Before I even talk about this, here is the definition of Discourse:
communication of thought by words; talk; conversation:
earnest and intelligent discourse.
a formal discussion of a subject in speech or writing, as a dissertation, treatise, sermon, etc.
Linguistics. any unit of connected speech or writing longer than a sentence.
I honestly wasn’t sure what that meant at first and it’s something that I quite commonly see for books about topics that pertain to society. And colonialism is something that affects us in ways we’re not even aware of sometimes, especially if you’re not a privileged White dude.

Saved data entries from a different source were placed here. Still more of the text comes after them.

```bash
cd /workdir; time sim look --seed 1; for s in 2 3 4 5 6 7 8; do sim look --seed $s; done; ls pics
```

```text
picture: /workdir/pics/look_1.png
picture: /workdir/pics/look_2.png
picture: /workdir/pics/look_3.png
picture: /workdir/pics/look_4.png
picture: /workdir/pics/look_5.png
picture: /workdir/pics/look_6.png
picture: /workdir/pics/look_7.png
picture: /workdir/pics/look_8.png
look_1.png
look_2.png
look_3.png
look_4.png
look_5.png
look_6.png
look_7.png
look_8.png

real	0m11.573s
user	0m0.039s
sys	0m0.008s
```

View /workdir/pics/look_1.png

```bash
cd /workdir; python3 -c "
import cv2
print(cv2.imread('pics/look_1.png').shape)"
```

I honestly feel odd reviewing this, because how do you review this? I know colonialism affects me in my life too, maybe not in a very obvious way, but more in my self-hatred as a kid that still continues on even now. As I became exposed to social justice and began learning about racism in a way you would never learn in school, I notice even amongst family members and people I go to school with, even I have perpetuated it at some point, we all do, things such as Colorism, Anti-Blackness. You notice internalized racism in yourself and everyone else. And what causes that? Some of those things are colonialism and White supremacy. But you as an individual have to learn, take it all down or deconstruct it, in order to overcome it, and it’s a lifetime’s amount of work.

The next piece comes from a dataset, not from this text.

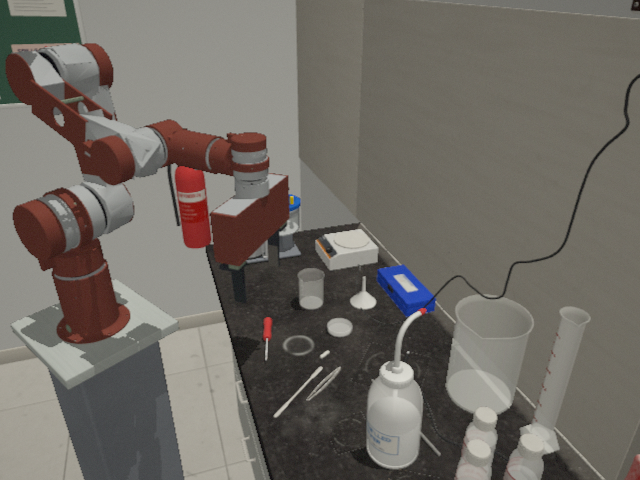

Discourse on Colonialism is a brilliant starter to learn about how it affects people and how the colonizers treat the colonized. It’s not necessarily handy for learning what colonialism is, but it’s handy for knowing how it affects people, especially Black people.

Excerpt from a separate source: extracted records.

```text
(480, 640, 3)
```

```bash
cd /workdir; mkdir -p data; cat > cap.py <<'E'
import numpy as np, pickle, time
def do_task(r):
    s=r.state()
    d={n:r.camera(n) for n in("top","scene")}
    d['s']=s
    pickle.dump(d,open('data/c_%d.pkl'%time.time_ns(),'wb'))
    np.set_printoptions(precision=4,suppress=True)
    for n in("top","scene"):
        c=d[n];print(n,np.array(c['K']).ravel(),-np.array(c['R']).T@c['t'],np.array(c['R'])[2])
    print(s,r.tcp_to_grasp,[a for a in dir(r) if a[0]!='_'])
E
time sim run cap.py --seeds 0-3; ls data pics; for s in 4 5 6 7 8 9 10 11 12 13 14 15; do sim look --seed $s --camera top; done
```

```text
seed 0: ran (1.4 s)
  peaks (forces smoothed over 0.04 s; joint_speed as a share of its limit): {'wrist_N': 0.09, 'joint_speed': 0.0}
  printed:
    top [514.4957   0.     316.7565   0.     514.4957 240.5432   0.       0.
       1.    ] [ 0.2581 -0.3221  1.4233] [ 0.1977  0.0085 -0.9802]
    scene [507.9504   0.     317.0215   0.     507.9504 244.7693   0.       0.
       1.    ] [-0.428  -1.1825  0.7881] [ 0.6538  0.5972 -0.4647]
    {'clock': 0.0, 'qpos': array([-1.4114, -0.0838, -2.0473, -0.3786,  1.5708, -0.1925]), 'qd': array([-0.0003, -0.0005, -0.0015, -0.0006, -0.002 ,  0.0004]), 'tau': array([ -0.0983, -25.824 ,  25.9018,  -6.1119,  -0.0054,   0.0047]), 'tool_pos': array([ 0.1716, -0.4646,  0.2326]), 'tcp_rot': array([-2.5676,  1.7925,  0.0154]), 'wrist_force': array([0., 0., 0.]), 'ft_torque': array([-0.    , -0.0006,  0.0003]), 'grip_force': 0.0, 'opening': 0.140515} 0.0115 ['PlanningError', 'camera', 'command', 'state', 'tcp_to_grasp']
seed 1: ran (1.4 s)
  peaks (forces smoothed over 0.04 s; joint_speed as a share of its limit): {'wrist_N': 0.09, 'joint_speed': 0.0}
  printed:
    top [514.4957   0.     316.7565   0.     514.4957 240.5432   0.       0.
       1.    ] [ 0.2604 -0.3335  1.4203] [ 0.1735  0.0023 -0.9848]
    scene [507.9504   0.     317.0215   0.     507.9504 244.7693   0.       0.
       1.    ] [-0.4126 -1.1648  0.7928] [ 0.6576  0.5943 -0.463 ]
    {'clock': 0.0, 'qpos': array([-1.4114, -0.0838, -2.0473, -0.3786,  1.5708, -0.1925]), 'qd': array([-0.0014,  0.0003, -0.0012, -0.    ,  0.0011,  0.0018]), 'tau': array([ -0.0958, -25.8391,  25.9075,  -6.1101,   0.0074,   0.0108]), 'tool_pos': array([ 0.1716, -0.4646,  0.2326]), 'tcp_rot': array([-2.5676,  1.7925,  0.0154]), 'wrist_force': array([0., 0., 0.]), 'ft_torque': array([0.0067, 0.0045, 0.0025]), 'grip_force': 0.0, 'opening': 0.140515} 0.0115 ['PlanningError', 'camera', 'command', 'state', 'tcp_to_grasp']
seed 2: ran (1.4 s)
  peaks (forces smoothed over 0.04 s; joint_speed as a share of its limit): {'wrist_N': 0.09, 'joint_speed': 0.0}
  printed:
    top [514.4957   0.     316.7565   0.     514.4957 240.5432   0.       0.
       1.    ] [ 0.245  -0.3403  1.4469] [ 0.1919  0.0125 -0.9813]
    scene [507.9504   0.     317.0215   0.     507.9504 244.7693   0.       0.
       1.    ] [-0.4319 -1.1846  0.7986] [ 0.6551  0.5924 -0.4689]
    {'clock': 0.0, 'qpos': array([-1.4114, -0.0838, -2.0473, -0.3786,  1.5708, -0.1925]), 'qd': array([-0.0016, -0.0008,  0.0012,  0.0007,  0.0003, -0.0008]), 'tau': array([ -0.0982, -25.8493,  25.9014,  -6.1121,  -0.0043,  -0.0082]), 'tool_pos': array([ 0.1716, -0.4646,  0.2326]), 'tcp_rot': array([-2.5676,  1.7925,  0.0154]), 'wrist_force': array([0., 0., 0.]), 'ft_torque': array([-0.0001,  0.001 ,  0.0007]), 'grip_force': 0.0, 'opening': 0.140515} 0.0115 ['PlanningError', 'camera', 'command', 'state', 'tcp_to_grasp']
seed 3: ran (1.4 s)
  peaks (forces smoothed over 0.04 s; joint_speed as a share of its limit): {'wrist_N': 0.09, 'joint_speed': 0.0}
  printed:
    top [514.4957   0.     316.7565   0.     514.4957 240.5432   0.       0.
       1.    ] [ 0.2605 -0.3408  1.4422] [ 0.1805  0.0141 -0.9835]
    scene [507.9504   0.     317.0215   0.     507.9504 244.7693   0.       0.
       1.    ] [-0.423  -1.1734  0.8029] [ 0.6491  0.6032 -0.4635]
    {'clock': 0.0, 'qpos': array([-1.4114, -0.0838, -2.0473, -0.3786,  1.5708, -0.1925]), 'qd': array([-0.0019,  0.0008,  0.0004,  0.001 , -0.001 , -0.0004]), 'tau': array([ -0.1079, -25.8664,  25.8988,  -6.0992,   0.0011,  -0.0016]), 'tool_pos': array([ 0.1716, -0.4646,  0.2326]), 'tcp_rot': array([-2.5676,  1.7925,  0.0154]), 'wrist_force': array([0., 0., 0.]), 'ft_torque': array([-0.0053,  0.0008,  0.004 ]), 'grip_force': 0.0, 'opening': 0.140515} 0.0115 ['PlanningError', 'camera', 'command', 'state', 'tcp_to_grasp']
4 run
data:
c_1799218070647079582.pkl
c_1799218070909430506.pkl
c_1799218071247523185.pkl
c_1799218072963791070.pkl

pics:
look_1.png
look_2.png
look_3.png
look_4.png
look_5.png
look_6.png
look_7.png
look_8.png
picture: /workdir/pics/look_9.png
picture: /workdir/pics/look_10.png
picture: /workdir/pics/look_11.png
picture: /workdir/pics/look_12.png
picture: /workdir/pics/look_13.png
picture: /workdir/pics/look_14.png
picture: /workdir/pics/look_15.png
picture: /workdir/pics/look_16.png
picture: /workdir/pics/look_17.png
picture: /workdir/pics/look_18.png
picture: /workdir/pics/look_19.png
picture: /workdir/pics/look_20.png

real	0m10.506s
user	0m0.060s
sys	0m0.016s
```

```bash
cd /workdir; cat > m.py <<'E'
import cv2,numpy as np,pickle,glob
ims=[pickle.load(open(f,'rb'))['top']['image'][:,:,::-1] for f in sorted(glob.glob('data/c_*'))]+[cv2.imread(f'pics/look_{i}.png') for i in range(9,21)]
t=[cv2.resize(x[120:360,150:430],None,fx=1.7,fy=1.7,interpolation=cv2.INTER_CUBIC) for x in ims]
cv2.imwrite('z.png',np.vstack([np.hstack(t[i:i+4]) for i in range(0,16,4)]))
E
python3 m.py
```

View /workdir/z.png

This book is literally the first book I’ve ever read where I didn’t skip the introduction or notes written by Robin D.G. Kelley. He writes his analysis of the book and talks about Aimé Césaire’s life and his start of the Négritude movement. So that part was interesting because I know absolutely nothing about this guy. I haven’t heard of him til I found and bought this book. And his life sounds fascinating to me.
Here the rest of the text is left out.